But here too we must distinguish. It will, I think, readily be conceded to me that an agreement whether freely manifested by or extorted by means of violence or intimidation from the whole people or a majority of them should rather be annulled than observed if it were established beyond doubt that such agreement was clearly incompatible with fairness and honor. For who would persuade himself that some nation would freely, wittingly and unconstrained wish to subject itself to some ruler to this end that it might subsequently be murdered and utterly destroyed by him? But surely here again two (considerations) should be heeded, whenever those undertakings have to be annulled or set right to which agreement has been granted without due consideration: first nothing shall be attempted or done recklessly and, secondly, nothing by way of insurrection, but in due order and in a disciplined fashion as far as shall be possible. The present condition of the Christian Commonwealth furnishes us with two examples of this, both assuredly of the greatest importance. The first is that of the unjust and sinful submissiveness with which kings and nations have bound themselves by oath to the Roman Antichrist; I maintain that they are no more bound by that oath than if they had expressly and openly sworn to Satan that they would subvert all rights of God as well as men. The other example is that of the so-called temporal jurisdiction to which the ecclesiastic prelates have laid claim. Because this is diametrically opposed to the command of Christ as well as to the clearest examples of Him and of all Apostles - as particularly Saint Bernard has shown19 - it assuredly follows that of itself it is void since neither could the rulers divest and deprive themselves of that (jurisdiction), nor could the ecclesiastics receive it from kings or nations or acquire it at a price, much less should they have usurped it by force and cunning tricks as it is certain that they did in far the greater part of the world.

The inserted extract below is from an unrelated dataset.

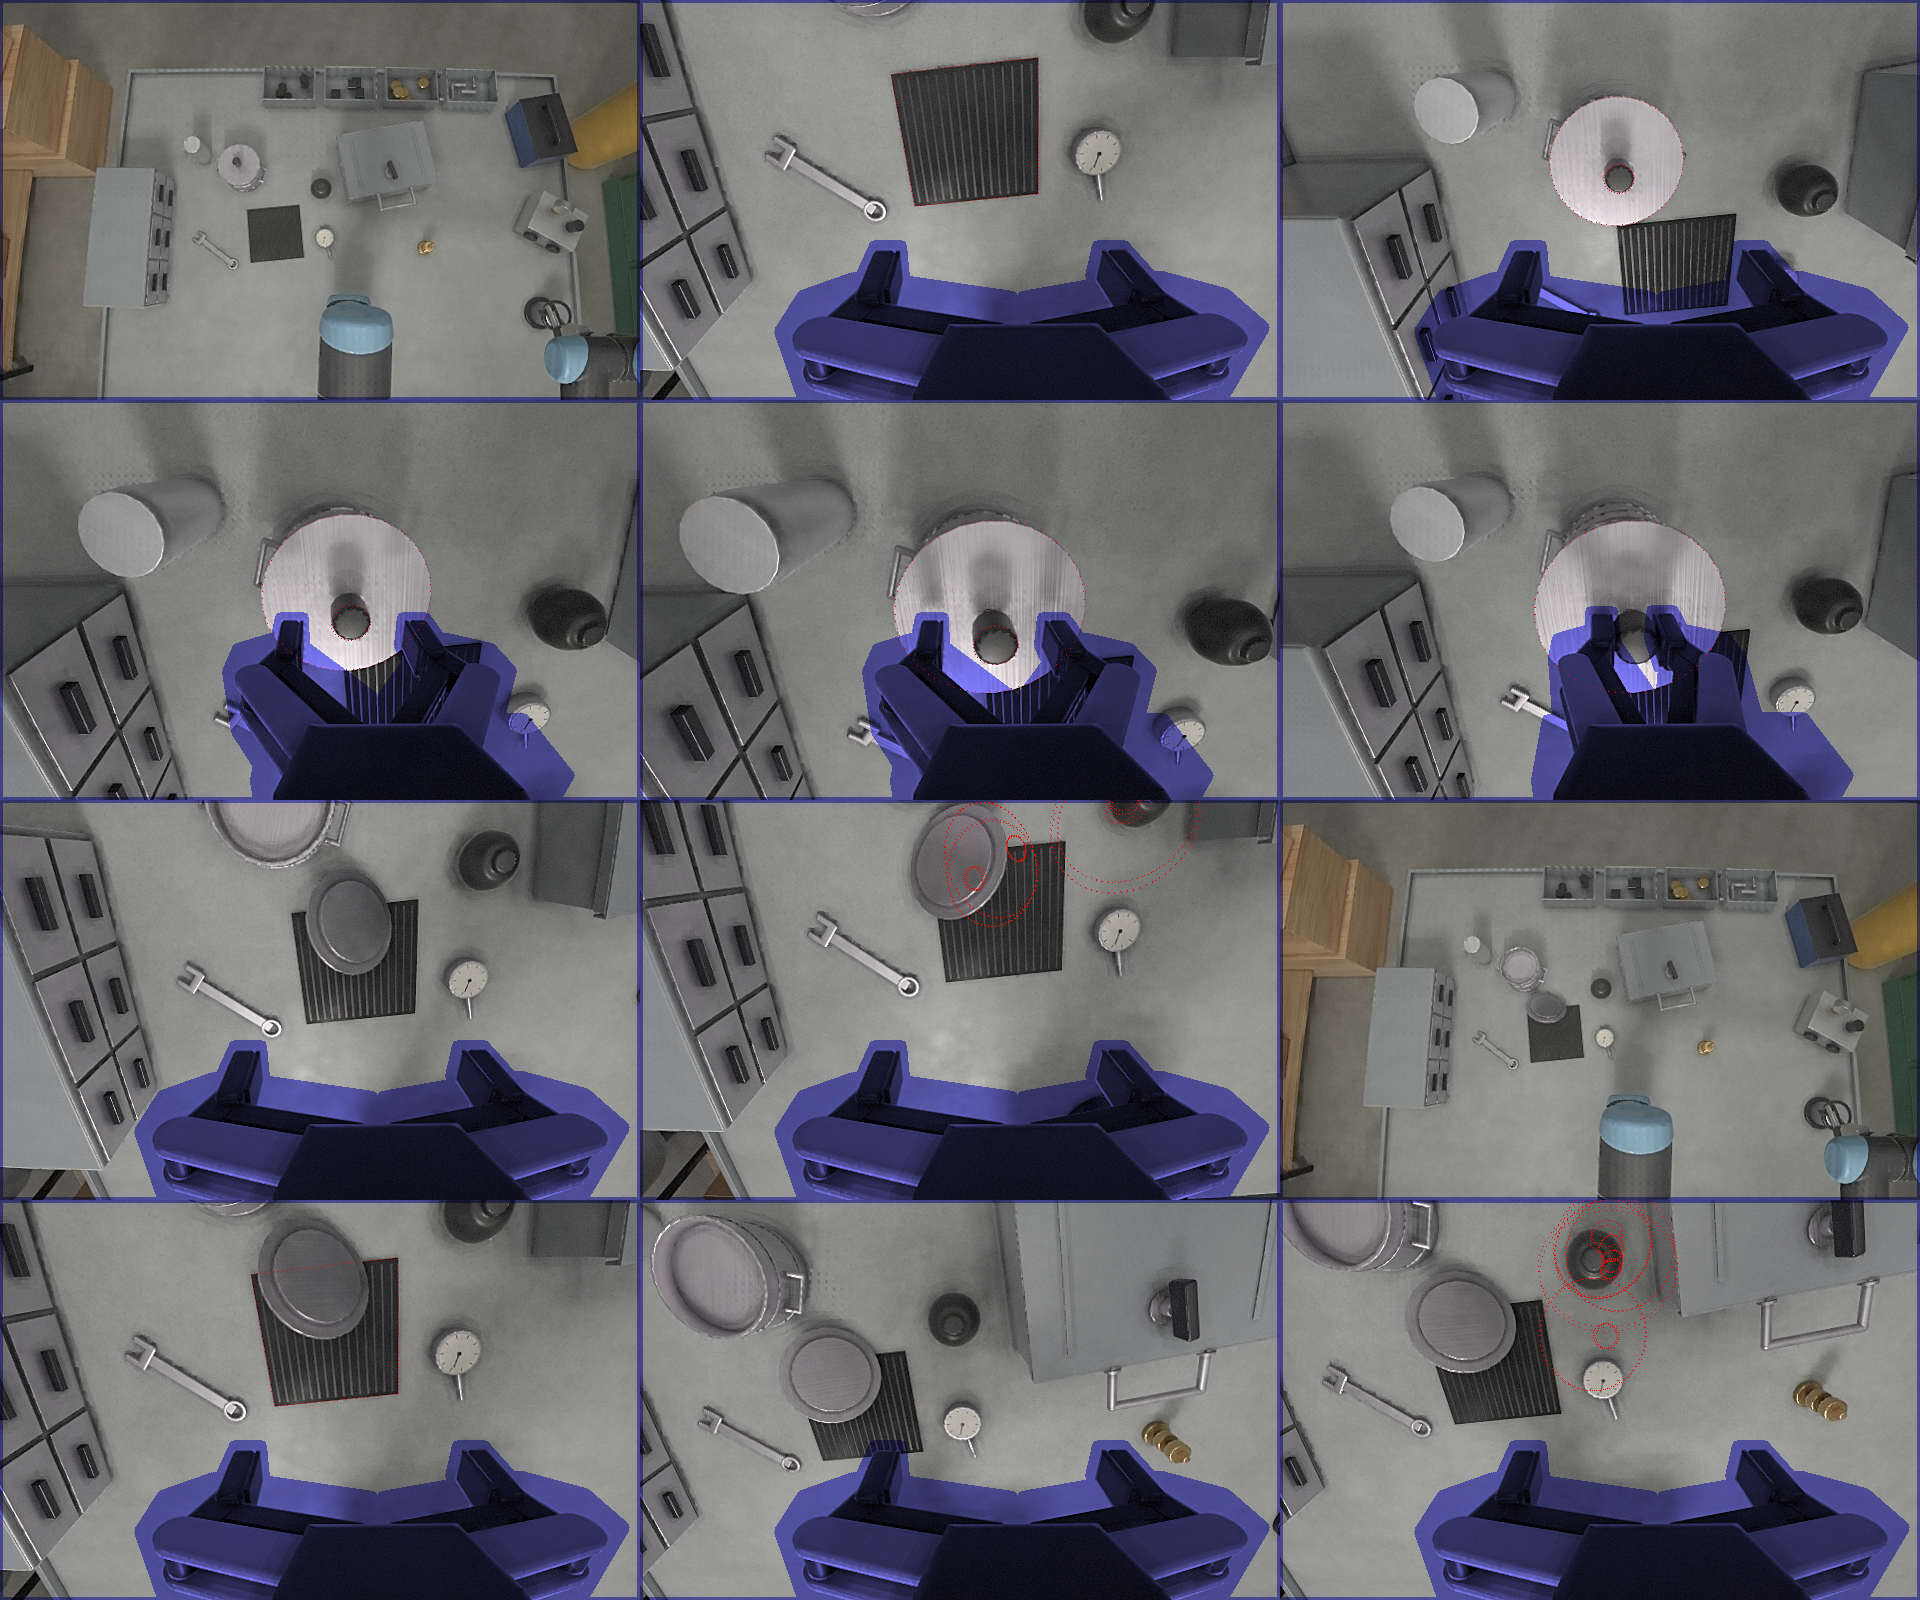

I now come to the lower magistrates who are as it were intermediaries, and as the common people call them, subalterns, between the supreme magistrate and the people. Under this title I do not understand the domestic officers of the King personally (that is those who perform some duty within the royal palace and serve his person rather than the kingdom) but rather those who perform public duties, that is duties pertaining to the condition of the kingdom either as regards its courts of justice or matters of war, and who therefore even in monarchies are styled servants not of the King but of the Crown or Kingdom (for between these there is a highly important difference). Of this kind used to be in Rome, the consuls, the praetors, the city prefect, and the governors of provinces (whose [election] used to be entrusted now to the people itself, and now, in the time of the Emperors, even to the Senate) and similar officials of the Republic or the Empire, who for that reason were called magistrates of the Roman people even under the last Emperors. Such also were among the Israelites the leaders of the several tribes, the leaders of thousands, of hundreds, of fifties, of tens and the elders of the people. These political functions, first regulated by Moses, were in no way afterwards abolished when that aristocratic constitution was transformed into that of a monarchy, nay more, under Solomon they were carefully established and observed. Even today various classes of magistrates of the kind are to be found in most Christian kingdoms, and among them should be counted those who are styled dukes, marquises, counts, viscounts, barons and squires as having formerly been chosen in due order and lawfully to certain public duties and tasks that they might perform them. And though these subsequently became hereditary titles of honor, yet they have in no way lost their original right and authority. Among this class should further be included those who are elected with a view to a variety of duties in civic communities such as those who are generally called majors, vicars, consuls, capitolini (municipal judges), syndics, scabini (aldermen) and the like.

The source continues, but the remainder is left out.